Richard Shears, Daily Mail (London), October 24, 2013
Taunted and tormented, a female orangutan is cruelly mocked by villagers who have captured her and turned her into an afternoon’s entertainment.
Alone with no water or food, she is surrounded by a circle of jeering humans.
When she tries to break free, to run back to the jungle in western Borneo where she lives with other members of her endangered species, a cable around her waist holds her back.
The good news for this particular orangutan is that thanks to a British animal charity she has been rescued and will soon be released into a safe area.
But her plight shows why environmentalists fear they have years of work ahead of them in educating remote villages about the need to protect, not capture or kill, these animals whose numbers are falling dramatically.
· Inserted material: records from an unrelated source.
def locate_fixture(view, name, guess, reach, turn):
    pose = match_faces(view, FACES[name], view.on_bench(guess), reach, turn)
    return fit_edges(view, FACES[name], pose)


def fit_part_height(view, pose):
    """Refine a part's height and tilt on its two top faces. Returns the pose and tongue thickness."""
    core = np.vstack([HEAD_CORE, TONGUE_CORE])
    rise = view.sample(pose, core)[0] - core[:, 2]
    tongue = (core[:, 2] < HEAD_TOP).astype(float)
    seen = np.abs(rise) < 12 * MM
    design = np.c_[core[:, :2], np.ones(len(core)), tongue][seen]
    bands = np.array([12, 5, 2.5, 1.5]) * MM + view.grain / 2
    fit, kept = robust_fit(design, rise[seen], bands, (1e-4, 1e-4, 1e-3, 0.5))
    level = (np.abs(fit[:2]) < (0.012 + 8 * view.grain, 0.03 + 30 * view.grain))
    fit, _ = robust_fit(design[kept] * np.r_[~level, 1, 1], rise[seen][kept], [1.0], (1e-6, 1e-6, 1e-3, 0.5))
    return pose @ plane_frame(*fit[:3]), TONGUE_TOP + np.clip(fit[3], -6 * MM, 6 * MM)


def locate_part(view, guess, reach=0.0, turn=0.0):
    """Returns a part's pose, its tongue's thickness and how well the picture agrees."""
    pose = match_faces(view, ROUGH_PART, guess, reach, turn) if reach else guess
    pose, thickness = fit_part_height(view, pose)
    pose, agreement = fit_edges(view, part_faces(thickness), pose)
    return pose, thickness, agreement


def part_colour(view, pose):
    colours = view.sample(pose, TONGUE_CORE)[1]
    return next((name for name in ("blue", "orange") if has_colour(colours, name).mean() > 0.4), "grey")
About 100 years ago it was thought there were 315,000 orangutans in the wild but today there are less than 54,000 in Borneo and only around 6,000 on the Indonesian island of Sumatra.
The population has declined because of the spread of palm oil plantations, the products of which include soaps and perfumes that are sold in Western high street stores.
The spread of humans, who chop down trees to make room for their villages, has also reduced their numbers.
This orangutan had made her way to remote Tempurkan village looking for food and was caught and pinned down by six people on land cleared for a rice plantation.
She was dragged back to the village and the degradation began. She could only sit as families left their huts and others rode in from other areas on their motorcycles to stare or laugh at the sad captive.
The scene bordered on torture of a helpless animal.
At one point, a pole was erected so she could clamber up–to the added amusement of the crowd.
But one of the villagers thought it had all gone too far and decided the torment should stop.
He contacted Argitoe Ranting, who works for the British charity International Animal Rescue. Mr Ranting found the orangutan tied up on the side of a road and called in a team to rescue her.
They sedated her and then moved her to a rescue centre. The orangutan has been named Ael–Saint–and will be released into the wild when a safe area in the forest can be found for her.
Meanwhile, the villagers have been told that catching and keeping an orangutan is against the law in Indonesia–as well as being cruel and degrading treatment of such a majestic wild animal.